陈子明早就料到李恪会是这么个反应,也无甚隐瞒,直截了当地便将最可能的阻止办法以及代价道了出来。
“这……,若是让四弟归来,又如何哉?”
李恪在朝中最大的支柱就是陈子明了,他自是不愿见到陈子明被贬去地方,更别说付出了如此大的代价,还仅仅只能暂缓李泰的归京,这无疑就是桩赔本之买卖,显然是做不得的,至少在李恪看来是如此。
“顺阳郡王可以归京,然却不宜早归,若不然,局势必大乱无疑,倘若能拖到陛下东征归来,那倒也就罢了,概因到了那时,殿下借留守国中之利,位置已是初步稳固,任凭顺阳郡王再如何折腾,也难掀起甚大浪了的。”
陈子明自是能理解李恪的顾忌之所在,只是事到如今,该作出的牺牲,怕已是免不了了的,陈子明自不会在此事上稍加隐瞒,几句话便点出了阻止李泰早早归京的意义之所在。
“嗯……,能否着旁人为此?”
陈子明都已将道理解说得如此分明了,李恪自不会听不懂,只是心中明白归明白,他到了底儿还是不愿见到陈子明被贬之事发生,这便试探着提议了一句道。

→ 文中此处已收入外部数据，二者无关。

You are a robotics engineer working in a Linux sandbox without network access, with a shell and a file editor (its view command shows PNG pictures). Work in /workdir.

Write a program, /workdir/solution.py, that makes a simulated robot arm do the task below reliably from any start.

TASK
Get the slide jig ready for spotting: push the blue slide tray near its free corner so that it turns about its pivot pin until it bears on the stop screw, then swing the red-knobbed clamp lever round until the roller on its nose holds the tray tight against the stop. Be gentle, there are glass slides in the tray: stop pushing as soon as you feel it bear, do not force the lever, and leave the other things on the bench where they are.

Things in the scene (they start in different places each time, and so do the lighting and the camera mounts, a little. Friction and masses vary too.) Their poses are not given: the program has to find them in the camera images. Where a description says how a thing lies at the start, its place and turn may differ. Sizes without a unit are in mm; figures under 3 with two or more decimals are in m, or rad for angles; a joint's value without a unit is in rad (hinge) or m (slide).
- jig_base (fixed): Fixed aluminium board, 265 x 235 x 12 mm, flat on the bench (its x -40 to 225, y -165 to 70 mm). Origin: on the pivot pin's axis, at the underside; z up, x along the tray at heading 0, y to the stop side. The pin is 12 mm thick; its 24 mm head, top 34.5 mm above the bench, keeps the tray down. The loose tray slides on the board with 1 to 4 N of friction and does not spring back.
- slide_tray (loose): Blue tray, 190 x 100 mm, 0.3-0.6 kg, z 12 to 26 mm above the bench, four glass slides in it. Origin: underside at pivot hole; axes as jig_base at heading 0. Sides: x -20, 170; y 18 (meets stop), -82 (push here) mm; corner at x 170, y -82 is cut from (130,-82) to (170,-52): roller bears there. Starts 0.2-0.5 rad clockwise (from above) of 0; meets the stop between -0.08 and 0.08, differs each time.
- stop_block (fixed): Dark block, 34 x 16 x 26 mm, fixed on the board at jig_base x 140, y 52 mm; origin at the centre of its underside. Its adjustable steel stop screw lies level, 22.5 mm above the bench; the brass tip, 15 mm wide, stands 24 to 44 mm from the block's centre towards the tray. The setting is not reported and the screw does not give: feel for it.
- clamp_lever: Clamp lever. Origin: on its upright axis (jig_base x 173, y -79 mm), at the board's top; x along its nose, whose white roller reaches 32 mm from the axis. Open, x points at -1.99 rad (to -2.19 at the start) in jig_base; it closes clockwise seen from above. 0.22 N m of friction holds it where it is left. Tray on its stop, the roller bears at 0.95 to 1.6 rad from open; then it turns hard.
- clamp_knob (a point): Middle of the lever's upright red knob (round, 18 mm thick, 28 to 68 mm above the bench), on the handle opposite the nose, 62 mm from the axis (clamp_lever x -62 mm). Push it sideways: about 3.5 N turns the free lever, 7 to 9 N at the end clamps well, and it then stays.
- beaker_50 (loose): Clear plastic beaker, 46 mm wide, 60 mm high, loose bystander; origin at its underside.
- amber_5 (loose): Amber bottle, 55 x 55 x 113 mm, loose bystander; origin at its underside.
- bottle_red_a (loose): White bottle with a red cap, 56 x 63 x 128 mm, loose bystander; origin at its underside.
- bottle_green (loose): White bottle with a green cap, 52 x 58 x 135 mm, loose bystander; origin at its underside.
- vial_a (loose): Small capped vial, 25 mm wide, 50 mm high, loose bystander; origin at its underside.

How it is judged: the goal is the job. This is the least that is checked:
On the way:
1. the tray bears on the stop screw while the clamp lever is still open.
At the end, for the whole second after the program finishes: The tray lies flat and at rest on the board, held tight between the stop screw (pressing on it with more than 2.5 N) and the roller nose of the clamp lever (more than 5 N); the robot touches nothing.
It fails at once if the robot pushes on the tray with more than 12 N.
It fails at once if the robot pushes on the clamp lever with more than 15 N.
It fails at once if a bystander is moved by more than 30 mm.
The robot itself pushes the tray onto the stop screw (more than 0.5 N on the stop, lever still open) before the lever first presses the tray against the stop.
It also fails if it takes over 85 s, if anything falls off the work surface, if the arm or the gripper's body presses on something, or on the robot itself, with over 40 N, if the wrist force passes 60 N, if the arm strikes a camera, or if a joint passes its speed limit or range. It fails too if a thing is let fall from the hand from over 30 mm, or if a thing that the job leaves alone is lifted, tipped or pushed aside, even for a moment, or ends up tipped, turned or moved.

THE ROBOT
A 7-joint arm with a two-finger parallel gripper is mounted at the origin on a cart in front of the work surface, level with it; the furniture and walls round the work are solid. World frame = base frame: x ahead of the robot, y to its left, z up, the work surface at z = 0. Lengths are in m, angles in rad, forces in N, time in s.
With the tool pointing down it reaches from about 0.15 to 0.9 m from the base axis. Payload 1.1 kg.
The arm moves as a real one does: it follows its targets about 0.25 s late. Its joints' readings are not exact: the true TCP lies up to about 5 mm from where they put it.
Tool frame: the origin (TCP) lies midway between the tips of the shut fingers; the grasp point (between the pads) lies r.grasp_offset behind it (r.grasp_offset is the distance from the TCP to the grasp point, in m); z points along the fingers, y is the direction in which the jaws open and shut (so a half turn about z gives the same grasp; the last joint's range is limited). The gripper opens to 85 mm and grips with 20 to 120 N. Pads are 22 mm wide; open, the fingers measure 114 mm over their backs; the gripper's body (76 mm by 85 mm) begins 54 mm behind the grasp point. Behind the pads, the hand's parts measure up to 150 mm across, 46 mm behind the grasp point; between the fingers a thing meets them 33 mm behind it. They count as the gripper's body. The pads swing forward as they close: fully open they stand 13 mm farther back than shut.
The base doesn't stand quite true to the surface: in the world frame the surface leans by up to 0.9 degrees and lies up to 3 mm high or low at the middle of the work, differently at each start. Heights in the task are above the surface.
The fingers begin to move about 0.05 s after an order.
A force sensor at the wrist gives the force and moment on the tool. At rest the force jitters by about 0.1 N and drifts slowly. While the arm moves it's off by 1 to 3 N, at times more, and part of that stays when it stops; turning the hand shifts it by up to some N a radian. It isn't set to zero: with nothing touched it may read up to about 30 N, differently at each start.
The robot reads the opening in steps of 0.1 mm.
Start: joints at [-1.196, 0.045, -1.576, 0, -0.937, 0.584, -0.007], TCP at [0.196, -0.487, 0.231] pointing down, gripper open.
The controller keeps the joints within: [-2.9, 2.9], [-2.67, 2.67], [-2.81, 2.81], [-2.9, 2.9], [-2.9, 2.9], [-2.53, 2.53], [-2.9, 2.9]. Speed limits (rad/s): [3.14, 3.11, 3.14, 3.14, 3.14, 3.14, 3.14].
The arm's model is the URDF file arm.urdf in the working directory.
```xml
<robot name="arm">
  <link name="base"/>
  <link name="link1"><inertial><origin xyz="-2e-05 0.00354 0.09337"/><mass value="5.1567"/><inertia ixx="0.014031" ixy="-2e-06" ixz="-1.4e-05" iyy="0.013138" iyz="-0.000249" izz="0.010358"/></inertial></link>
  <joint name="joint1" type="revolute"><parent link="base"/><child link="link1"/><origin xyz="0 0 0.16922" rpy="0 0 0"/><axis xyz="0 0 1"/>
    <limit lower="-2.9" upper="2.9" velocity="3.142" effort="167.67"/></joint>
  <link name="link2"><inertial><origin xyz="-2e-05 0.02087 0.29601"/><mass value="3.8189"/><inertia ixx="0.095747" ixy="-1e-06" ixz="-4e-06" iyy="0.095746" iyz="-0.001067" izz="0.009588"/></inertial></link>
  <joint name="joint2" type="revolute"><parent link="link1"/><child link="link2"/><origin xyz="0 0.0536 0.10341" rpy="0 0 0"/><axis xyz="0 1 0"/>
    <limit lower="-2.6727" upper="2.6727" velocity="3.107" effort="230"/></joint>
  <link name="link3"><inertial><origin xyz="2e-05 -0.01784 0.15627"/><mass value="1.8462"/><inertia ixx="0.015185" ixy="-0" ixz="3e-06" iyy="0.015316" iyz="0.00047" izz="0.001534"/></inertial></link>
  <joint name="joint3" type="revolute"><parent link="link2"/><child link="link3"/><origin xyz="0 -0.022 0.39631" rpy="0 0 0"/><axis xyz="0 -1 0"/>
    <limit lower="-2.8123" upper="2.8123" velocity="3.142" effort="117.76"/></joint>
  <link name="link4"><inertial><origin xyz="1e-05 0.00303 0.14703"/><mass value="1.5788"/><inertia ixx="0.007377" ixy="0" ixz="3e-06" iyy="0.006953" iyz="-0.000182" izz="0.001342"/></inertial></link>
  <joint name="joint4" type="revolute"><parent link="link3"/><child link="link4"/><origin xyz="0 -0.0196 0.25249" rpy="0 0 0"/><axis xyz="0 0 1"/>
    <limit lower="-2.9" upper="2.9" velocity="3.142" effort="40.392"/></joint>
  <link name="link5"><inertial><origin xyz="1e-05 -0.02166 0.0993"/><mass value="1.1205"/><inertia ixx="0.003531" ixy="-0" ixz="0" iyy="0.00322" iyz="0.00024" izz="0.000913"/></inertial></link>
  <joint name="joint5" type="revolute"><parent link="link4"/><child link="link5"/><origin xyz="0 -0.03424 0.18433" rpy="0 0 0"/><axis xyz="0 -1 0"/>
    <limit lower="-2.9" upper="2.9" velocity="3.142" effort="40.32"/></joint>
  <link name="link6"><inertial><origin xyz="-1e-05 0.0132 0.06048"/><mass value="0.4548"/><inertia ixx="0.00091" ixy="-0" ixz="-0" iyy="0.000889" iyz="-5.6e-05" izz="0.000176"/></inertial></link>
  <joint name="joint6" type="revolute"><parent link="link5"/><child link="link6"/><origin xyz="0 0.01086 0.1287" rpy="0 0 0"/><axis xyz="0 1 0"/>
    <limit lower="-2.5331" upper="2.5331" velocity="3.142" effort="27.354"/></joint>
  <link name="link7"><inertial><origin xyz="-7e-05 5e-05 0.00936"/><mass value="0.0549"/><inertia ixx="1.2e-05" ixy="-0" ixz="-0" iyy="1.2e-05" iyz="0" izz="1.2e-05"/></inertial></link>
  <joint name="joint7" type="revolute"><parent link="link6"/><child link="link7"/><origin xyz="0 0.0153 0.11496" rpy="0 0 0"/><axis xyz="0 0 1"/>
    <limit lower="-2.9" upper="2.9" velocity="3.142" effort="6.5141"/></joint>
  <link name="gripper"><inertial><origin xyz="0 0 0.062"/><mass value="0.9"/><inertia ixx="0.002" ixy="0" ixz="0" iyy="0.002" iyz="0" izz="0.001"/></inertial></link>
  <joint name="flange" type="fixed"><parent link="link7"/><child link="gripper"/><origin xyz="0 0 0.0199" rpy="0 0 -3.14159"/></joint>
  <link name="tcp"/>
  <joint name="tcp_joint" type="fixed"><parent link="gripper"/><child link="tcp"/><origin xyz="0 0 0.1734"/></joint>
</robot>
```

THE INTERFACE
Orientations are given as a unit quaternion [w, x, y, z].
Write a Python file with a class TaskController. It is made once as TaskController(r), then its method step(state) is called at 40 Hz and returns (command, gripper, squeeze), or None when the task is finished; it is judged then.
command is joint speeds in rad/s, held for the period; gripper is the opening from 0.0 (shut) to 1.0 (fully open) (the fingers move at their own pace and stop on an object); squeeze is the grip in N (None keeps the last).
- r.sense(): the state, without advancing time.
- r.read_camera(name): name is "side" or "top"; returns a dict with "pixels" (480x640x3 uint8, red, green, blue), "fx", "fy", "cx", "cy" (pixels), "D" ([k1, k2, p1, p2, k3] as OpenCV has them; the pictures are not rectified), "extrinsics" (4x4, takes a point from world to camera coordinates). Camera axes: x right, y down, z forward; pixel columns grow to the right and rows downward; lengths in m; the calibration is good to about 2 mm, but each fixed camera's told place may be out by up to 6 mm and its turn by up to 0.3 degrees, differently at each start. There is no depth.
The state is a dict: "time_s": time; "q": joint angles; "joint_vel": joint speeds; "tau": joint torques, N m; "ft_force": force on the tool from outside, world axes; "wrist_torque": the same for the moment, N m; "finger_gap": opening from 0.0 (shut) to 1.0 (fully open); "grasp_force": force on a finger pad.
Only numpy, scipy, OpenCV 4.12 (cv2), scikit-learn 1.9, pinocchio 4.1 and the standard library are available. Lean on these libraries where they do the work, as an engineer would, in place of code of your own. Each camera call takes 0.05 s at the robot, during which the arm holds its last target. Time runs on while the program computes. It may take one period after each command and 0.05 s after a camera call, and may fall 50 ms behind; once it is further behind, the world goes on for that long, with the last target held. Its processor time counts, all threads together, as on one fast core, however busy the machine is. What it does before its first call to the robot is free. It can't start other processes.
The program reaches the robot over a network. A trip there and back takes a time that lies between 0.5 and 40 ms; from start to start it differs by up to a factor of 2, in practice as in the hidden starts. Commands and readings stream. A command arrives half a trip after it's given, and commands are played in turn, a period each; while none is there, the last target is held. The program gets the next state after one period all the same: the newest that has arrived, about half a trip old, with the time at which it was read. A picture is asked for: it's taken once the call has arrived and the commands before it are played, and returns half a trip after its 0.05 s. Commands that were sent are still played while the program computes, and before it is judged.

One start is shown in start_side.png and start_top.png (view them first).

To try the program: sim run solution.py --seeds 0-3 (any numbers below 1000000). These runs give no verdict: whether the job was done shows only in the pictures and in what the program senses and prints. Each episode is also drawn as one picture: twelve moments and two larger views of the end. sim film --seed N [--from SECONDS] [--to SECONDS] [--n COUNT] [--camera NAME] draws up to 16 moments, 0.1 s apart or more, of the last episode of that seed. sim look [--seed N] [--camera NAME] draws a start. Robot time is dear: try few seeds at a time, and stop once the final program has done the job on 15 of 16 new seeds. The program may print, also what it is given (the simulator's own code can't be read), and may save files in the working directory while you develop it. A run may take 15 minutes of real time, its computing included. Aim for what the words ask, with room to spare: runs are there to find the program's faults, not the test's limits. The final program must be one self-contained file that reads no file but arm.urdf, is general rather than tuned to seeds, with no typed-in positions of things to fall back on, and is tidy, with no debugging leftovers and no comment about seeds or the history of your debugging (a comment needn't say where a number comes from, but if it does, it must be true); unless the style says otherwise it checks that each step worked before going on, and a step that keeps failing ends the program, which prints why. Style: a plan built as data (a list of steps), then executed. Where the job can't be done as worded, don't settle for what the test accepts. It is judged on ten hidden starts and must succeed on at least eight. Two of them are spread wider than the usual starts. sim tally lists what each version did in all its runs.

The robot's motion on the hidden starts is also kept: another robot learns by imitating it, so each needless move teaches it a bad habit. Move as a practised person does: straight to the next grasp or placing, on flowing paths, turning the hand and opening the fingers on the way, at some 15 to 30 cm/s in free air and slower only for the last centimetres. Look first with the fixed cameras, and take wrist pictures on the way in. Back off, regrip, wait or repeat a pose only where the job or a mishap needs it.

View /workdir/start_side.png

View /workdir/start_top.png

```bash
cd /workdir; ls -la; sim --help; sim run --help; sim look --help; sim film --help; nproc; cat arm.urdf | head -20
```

“别无它法,那长孙老儿断不会公然提议让顺阳郡王回京,只会私下里怂恿陛下,防不胜防啊,待得诏书既下,除下官外,旁人都难有阻止此事之能为也。”
陈子明也不想被贬,今日一得知李承乾的死讯,便已不知推演过多少回了,得出的答案还是只有一个,那便是只有他作出牺牲,才能强势挡住李泰的回京,因此恶了太宗之心,也就属难免之事了的。
“这……”
左也是难,右也是难,李恪张了张嘴,却愣是不知该说啥才好了的。
“殿下勿忧,下官纵使被贬,回朝也非难事,但消能去得并州,最多两年而已,不单能再回京师,甚或还可再进上一步!”
选择是陈子明自己做出的,他自是不愿见李恪在那儿左右为难,这便笑着安慰了其一句道。
“哦?”
两年的时间说长不长,可说短么,也不短,然则若是考虑到太宗亲征高句丽一事,实际上陈子明离开朝堂最多也不过就是一年而已,这等代价虽还是颇大,可到底还在李恪的承受范围之内,更别说陈子明还自信能再往上进一步,自是由不得李恪不为之期许不已的。
“殿下明鉴,薛延陀与高句丽皆我大唐之边患也,野性难驯,因担心我大唐严惩之故,私下早有守望相助之盟约,若陛下率大军远征高句丽,薛延陀必会趁机犯边,战事一起,下官建功立业之机会也就到了,但消绸缪得当,一举覆灭薛延陀汗国亦非难事,有此天功在手,回朝自是不难。”
陈子明笑了笑,语调淡然地便将安排好的后手简单地道了出来。
“唔,依子明看,父皇此番亲征高句丽,结果当会是如何?”
尽管陈子明说得甚是自信,然则李恪却不敢就这么轻易地下赌注,犹豫了片刻之后,这才谨慎地发问道。
“先胜而后败,无他,正面平推,非是破高句丽之良策也,无他,其兵虽弱,其地却广,又多山城,逐城攻克下去,终归难免遇到难破之坚城,时日稍一迁延,严冬必至,大军水土不服,不败自败矣!”
李恪这一问颇为的蹊跷,似乎跑题了,可以陈子明之睿智,却是清楚其此问的用心何在,无他,倘若东征也大胜,陈子明击破薛延陀的功劳也就算不得突出了,顶多得些嘉奖,却难有晋升之可能,回朝自也就遥遥无期了去,当然了,在陈子明看来,李恪这等担心其实是多疑的,概因陈子明一直就不看好太宗所制定的正面平推之战略,往日里也没少找机会劝谏太宗战而有度,奈何太宗根本就不听劝,陈子明也自无可奈何得很。